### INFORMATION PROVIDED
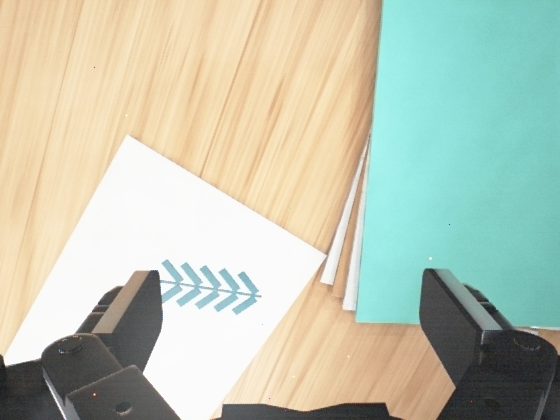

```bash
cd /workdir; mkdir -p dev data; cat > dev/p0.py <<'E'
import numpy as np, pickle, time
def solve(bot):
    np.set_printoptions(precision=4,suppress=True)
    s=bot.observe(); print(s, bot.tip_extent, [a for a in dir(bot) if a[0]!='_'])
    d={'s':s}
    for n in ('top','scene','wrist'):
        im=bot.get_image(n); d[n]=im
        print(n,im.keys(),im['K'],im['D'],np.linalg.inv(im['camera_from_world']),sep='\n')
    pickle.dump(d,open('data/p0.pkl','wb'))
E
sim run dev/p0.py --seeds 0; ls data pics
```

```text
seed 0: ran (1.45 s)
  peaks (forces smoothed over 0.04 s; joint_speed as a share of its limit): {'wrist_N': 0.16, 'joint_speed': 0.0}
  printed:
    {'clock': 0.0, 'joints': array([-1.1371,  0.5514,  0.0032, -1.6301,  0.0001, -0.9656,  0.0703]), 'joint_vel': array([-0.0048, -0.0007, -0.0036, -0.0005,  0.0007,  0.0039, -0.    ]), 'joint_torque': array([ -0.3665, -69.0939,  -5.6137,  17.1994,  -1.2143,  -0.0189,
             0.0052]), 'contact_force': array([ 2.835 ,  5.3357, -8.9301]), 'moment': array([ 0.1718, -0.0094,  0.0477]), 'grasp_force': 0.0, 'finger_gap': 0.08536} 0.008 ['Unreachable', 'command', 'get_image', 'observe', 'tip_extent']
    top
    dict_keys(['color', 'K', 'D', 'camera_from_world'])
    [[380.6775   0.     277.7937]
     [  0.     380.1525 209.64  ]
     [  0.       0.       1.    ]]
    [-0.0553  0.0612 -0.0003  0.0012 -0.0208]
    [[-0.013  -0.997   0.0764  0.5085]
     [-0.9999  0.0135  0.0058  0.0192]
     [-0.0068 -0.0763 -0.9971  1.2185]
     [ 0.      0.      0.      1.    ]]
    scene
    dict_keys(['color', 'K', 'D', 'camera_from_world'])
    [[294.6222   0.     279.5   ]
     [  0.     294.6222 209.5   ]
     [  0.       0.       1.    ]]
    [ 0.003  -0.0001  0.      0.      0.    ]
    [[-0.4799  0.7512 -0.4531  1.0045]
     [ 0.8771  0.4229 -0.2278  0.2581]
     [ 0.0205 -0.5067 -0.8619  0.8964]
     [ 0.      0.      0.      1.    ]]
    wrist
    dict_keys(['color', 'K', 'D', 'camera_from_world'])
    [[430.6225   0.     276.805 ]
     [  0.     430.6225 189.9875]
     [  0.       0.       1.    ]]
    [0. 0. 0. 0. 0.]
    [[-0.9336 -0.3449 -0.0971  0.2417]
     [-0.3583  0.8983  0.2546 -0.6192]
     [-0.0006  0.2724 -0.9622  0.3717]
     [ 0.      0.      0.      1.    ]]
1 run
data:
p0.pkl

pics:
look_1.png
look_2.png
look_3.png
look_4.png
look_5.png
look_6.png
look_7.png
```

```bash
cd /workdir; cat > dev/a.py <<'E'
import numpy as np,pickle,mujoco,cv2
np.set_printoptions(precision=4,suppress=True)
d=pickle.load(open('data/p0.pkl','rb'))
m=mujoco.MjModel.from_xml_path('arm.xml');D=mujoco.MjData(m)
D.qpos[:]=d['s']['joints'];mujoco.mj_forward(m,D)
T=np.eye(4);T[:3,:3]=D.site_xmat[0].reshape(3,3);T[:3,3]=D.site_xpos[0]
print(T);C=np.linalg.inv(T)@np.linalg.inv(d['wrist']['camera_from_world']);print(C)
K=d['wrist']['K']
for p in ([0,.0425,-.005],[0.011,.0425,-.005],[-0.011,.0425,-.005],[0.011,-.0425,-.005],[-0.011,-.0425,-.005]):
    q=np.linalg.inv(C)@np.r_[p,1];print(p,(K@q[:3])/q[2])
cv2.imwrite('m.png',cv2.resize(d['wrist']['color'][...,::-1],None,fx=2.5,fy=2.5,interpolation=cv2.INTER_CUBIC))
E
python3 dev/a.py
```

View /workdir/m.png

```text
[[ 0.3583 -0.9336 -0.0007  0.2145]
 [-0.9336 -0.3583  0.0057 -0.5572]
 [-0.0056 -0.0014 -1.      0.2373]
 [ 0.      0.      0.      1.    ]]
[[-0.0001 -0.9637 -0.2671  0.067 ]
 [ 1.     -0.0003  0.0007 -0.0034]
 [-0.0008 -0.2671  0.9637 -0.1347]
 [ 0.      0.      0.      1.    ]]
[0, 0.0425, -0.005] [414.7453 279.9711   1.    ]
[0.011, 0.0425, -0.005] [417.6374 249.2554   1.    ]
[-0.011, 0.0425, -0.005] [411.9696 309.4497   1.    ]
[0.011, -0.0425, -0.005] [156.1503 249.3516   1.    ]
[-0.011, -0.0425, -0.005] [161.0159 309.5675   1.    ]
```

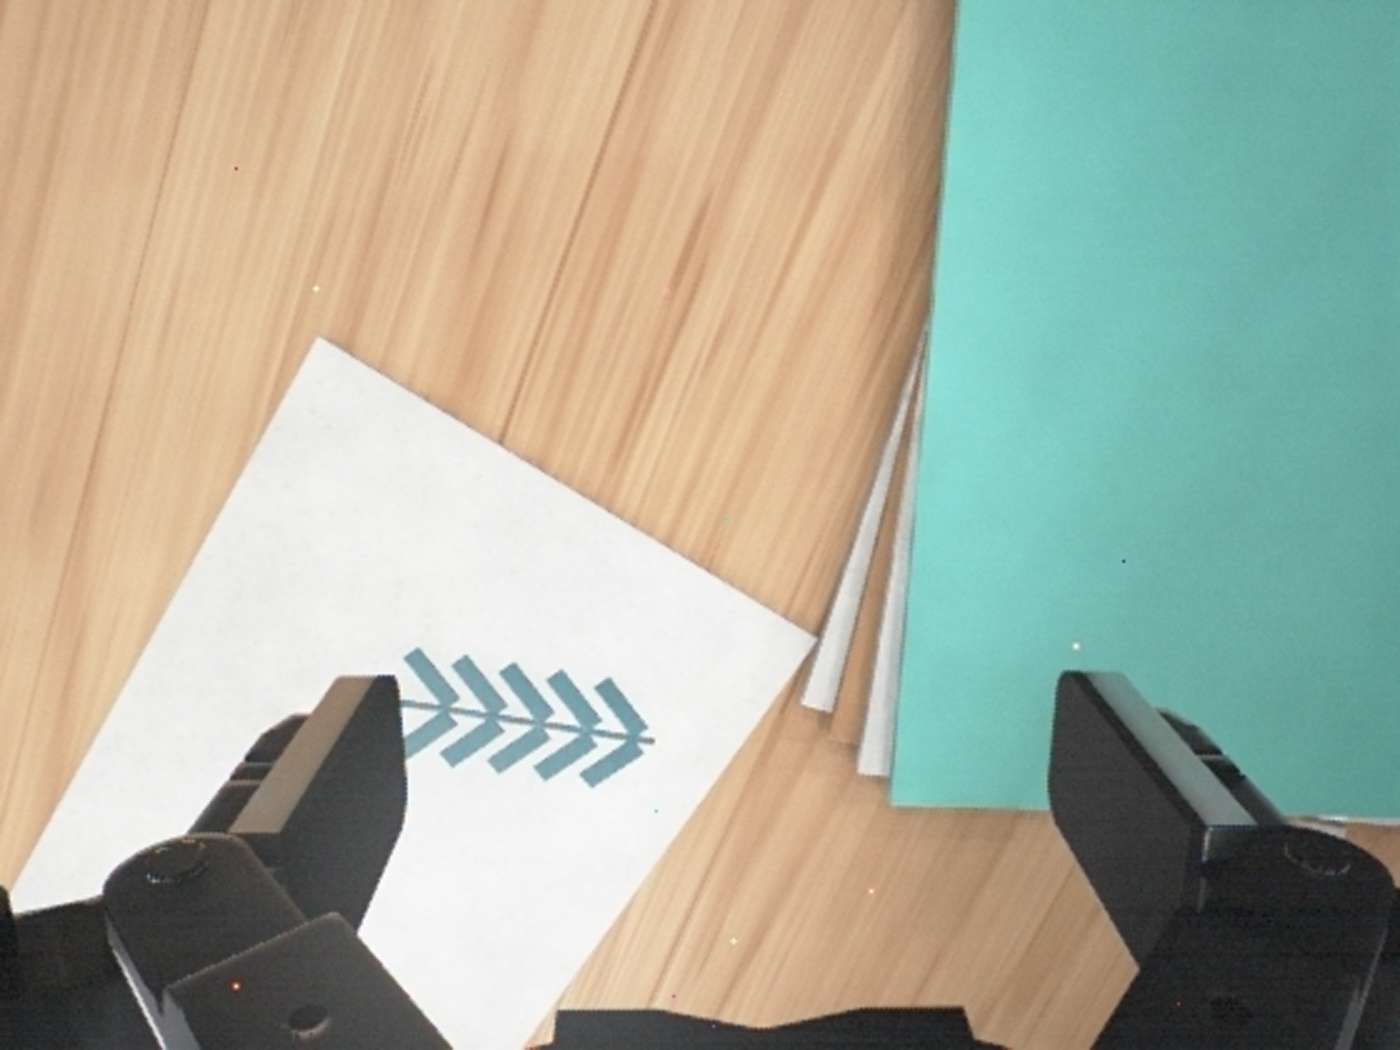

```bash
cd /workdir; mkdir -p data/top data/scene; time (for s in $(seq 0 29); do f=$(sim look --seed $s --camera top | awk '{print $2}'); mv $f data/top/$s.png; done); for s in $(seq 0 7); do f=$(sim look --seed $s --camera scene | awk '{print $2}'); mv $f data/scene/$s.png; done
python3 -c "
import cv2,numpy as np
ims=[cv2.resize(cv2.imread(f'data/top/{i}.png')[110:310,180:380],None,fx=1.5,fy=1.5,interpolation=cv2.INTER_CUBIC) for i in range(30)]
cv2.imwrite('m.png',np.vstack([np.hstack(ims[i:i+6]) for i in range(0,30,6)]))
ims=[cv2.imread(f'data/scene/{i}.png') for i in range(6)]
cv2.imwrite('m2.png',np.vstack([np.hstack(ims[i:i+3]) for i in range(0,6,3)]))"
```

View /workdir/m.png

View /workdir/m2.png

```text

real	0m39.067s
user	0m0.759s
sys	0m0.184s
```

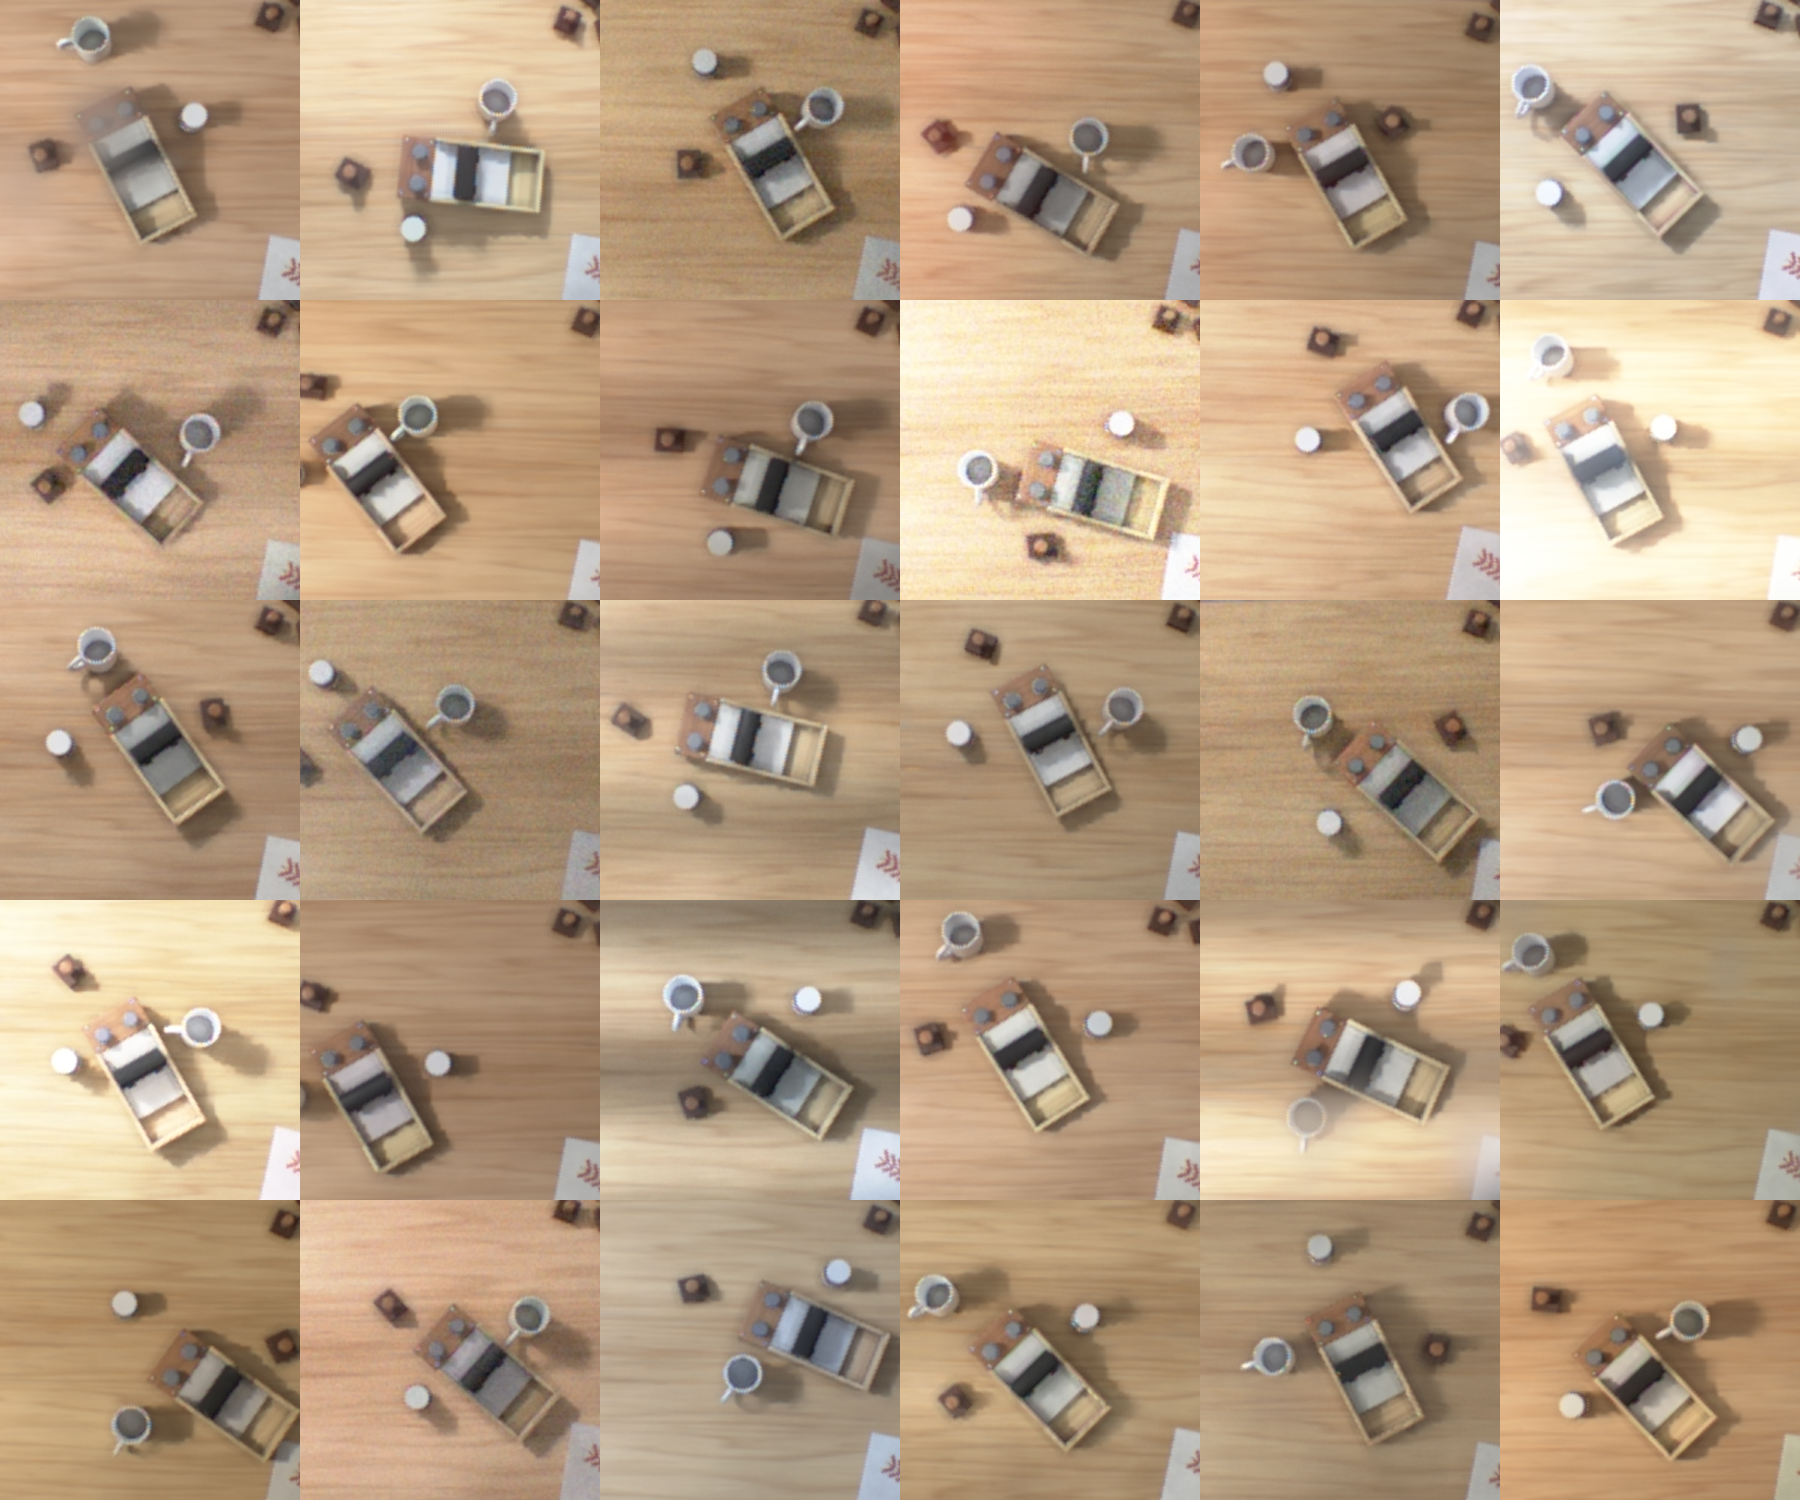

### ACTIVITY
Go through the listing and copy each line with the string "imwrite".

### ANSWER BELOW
cv2.imwrite('m.png',cv2.resize(d['wrist']['color'][...,::-1],None,fx=2.5,fy=2.5,interpolation=cv2.INTER_CUBIC))
cv2.imwrite('m.png',np.vstack([np.hstack(ims[i:i+6]) for i in range(0,30,6)]))
cv2.imwrite('m2.png',np.vstack([np.hstack(ims[i:i+3]) for i in range(0,6,3)]))"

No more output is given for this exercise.